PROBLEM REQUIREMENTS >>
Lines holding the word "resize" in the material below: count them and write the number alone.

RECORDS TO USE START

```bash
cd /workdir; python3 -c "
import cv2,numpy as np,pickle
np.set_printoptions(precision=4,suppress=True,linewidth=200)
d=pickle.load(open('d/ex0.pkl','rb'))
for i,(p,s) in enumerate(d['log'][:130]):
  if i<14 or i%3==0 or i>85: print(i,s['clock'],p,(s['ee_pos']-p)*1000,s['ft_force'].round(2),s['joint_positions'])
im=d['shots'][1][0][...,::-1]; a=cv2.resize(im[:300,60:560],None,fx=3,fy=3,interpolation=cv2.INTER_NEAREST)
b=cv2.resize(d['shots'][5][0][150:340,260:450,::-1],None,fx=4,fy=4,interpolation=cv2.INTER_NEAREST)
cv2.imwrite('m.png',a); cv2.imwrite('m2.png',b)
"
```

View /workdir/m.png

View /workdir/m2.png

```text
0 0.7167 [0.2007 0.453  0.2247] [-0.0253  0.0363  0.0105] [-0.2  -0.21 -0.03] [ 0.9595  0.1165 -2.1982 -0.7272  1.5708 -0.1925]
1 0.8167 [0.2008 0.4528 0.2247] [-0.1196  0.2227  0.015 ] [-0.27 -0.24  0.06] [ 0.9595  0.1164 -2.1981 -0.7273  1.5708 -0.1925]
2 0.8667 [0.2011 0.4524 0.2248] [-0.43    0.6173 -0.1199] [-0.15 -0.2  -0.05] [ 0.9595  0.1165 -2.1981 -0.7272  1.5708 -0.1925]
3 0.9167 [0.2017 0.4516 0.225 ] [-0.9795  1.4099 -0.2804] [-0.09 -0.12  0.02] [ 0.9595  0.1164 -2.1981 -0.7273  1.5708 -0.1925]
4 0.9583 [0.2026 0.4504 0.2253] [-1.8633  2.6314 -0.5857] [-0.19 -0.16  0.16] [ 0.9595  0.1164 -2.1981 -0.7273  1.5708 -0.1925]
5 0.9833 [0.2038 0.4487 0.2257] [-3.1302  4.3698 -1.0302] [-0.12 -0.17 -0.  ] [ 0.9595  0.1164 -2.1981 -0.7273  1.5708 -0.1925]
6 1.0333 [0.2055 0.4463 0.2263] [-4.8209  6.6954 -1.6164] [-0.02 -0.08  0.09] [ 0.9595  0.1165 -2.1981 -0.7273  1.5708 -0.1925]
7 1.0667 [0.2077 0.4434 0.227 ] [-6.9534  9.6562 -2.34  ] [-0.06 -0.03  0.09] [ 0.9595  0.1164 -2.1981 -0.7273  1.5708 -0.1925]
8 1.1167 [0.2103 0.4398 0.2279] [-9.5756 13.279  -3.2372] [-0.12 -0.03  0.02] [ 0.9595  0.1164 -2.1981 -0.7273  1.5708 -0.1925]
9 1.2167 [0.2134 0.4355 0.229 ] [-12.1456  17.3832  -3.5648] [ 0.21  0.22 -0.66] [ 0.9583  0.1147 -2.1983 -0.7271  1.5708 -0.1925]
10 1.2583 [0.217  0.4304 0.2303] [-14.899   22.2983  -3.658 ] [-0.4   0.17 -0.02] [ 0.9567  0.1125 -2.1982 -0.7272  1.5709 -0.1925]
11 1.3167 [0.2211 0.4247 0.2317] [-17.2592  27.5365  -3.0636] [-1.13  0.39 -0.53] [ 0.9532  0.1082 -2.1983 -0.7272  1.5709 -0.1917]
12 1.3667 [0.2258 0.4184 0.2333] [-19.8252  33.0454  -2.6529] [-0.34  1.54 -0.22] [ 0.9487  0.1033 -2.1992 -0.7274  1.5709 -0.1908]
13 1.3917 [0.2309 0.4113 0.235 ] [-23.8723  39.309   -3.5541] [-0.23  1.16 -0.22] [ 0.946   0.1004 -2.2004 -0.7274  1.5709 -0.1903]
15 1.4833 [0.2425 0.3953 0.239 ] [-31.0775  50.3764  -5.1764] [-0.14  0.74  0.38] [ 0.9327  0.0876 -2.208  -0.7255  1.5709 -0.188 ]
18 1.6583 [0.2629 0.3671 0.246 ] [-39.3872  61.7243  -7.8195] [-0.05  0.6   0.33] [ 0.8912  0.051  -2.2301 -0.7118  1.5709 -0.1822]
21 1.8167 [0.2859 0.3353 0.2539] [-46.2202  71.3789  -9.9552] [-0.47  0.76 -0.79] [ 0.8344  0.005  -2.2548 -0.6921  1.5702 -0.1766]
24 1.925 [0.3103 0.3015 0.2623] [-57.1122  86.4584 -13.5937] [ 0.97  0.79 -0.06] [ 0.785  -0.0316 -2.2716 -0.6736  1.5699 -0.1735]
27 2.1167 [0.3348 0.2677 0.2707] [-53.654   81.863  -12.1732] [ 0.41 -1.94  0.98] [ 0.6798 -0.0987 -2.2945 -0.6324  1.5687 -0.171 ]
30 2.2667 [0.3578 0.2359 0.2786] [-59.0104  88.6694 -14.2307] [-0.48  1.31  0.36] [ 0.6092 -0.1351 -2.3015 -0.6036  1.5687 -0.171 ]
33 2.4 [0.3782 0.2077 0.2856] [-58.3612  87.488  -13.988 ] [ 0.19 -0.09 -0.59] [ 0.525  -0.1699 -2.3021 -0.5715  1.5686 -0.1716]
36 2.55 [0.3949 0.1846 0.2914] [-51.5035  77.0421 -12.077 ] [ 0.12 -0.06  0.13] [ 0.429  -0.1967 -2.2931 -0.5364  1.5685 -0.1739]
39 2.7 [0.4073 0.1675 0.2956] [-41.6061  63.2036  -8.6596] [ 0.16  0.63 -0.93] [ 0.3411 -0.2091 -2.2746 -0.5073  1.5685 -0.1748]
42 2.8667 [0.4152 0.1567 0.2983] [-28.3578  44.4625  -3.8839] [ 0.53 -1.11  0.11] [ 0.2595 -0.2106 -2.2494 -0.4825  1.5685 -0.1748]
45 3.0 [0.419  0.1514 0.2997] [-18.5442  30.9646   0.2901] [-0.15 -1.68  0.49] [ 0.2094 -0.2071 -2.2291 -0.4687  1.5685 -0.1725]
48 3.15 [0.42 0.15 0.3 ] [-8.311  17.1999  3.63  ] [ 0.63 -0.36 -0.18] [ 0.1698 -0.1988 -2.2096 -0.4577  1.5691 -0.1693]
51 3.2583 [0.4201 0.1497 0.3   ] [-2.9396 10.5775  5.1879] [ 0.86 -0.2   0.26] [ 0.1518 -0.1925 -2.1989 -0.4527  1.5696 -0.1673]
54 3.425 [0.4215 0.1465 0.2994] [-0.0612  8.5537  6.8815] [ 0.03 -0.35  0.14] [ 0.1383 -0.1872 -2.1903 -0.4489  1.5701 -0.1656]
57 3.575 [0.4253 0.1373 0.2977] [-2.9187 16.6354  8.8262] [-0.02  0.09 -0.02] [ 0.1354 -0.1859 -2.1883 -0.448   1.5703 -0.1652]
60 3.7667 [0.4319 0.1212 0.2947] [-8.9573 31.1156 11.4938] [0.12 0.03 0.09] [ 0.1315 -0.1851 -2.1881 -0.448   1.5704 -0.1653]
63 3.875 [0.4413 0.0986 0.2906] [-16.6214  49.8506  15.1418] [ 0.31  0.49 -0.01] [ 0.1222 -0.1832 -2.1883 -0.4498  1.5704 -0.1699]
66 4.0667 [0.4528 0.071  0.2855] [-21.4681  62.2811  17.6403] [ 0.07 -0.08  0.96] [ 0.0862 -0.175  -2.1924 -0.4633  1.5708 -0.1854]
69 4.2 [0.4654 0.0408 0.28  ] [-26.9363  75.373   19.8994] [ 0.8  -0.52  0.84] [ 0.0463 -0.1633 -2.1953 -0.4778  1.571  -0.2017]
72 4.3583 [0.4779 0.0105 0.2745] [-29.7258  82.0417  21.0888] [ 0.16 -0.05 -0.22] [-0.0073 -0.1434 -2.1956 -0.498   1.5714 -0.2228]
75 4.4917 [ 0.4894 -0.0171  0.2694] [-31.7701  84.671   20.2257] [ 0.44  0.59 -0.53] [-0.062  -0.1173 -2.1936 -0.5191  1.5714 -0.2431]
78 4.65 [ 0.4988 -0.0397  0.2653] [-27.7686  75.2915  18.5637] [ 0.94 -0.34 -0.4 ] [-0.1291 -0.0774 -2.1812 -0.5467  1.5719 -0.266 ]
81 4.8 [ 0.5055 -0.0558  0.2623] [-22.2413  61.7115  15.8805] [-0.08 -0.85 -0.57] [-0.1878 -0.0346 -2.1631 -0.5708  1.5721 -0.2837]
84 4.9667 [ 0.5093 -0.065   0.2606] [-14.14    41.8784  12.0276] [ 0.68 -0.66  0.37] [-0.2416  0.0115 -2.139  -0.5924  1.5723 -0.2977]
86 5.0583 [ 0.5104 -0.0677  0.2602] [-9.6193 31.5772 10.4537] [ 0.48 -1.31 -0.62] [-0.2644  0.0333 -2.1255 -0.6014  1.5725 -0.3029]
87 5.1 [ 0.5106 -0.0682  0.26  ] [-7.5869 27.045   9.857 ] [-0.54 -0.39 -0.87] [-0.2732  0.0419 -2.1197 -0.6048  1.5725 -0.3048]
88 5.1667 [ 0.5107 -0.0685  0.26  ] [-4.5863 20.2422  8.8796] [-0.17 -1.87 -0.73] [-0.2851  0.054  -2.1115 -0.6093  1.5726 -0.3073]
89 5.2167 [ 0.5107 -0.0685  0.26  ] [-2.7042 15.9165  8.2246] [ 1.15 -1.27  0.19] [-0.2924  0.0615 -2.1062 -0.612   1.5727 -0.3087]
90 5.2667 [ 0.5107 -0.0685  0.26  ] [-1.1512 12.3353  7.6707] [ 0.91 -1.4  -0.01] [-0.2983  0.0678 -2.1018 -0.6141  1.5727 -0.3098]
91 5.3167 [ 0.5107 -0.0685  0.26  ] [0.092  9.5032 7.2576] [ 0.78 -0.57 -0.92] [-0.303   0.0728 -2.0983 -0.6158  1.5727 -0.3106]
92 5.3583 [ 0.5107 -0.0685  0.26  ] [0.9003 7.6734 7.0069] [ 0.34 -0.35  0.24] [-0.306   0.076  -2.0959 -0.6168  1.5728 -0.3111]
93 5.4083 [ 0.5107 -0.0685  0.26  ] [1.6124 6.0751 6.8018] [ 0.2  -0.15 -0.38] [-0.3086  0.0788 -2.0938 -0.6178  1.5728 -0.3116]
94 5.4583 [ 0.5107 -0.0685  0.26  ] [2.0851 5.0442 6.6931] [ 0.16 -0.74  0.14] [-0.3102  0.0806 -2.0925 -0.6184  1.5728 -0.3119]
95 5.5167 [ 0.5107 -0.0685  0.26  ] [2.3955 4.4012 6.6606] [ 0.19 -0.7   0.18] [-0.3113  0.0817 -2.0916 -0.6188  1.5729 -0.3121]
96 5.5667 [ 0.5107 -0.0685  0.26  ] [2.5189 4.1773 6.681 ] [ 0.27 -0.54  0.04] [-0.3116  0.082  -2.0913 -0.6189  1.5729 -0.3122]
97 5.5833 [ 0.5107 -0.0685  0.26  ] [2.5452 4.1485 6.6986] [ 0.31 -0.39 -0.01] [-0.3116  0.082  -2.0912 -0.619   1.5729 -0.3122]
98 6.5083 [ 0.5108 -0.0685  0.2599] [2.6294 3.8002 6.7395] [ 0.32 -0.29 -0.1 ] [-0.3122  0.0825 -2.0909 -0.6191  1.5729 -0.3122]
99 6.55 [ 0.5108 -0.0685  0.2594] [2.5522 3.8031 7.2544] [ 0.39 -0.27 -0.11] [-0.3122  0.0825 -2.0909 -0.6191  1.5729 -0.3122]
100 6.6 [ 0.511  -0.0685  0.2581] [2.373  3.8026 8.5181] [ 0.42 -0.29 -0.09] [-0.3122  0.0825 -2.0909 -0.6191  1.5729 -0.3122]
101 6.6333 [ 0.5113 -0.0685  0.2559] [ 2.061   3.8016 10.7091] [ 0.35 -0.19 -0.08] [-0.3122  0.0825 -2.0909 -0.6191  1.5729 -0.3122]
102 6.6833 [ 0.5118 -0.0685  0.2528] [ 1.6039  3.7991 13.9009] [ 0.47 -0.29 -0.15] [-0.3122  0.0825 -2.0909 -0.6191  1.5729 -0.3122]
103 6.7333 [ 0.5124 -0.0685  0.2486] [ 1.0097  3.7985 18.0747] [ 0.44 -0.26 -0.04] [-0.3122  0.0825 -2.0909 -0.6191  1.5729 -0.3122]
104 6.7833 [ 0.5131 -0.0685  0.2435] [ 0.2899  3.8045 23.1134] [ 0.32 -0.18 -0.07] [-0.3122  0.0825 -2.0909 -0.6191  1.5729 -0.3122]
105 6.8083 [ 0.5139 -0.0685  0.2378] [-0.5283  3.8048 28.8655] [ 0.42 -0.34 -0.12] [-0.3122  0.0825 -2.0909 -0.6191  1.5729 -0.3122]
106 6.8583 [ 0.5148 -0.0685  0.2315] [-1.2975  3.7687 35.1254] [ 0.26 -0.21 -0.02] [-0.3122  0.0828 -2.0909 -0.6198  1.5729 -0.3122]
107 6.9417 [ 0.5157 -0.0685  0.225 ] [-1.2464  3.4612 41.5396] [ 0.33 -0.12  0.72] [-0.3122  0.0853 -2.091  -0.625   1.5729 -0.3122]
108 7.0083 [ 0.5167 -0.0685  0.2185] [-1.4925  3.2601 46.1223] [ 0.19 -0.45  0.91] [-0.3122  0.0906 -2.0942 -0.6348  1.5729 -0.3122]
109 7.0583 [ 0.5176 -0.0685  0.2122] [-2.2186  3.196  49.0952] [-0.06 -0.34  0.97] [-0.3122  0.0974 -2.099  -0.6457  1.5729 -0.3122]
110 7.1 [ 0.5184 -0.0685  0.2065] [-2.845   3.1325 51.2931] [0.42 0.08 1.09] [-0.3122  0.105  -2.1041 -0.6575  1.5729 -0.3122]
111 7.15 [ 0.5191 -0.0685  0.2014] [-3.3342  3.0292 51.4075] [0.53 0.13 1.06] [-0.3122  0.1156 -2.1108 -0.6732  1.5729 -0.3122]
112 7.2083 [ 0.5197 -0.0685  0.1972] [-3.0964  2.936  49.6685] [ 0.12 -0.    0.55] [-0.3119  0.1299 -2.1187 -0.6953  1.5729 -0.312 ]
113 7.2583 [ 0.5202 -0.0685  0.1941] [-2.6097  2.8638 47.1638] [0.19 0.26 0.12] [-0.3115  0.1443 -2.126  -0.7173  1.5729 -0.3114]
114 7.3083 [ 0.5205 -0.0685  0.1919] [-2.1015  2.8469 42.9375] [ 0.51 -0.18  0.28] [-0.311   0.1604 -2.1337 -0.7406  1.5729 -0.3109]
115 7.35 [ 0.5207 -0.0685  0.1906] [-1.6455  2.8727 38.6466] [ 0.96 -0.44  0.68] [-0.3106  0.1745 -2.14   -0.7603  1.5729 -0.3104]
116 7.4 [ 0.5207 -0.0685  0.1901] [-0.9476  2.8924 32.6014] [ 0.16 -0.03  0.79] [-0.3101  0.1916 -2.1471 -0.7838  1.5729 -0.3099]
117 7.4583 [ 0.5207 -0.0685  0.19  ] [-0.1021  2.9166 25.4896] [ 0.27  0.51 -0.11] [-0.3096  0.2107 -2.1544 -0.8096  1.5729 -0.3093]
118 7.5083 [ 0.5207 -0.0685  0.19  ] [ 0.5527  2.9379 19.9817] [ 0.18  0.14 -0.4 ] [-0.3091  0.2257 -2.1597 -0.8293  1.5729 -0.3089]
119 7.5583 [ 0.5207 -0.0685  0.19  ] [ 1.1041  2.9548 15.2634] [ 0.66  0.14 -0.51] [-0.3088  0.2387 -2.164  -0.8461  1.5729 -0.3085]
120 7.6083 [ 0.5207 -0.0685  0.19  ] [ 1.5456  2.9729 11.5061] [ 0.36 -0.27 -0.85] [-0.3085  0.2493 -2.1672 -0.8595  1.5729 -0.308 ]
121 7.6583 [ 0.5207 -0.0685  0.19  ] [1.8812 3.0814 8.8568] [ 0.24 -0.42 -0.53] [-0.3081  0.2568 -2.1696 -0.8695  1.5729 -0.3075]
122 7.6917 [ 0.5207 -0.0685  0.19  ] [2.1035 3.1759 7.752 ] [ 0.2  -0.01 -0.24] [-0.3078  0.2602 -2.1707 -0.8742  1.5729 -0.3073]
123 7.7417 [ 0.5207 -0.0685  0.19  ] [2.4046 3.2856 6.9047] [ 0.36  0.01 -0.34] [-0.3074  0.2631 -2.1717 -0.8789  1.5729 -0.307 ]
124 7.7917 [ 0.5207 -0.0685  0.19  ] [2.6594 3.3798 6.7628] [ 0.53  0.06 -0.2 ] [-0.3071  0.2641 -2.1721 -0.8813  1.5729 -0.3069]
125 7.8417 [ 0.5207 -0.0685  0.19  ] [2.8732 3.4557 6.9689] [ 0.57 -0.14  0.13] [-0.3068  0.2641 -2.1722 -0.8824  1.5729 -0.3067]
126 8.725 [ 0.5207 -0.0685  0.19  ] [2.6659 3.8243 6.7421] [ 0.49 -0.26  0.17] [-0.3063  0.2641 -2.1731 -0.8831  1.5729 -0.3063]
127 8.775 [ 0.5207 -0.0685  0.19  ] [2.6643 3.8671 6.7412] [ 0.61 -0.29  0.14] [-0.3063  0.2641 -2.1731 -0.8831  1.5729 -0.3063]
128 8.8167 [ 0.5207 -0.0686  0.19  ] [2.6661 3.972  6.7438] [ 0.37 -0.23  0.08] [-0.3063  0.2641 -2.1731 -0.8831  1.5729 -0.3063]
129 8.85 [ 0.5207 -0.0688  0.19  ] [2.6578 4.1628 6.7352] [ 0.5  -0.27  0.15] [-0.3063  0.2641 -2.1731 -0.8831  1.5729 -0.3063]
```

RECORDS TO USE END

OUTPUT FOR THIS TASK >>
2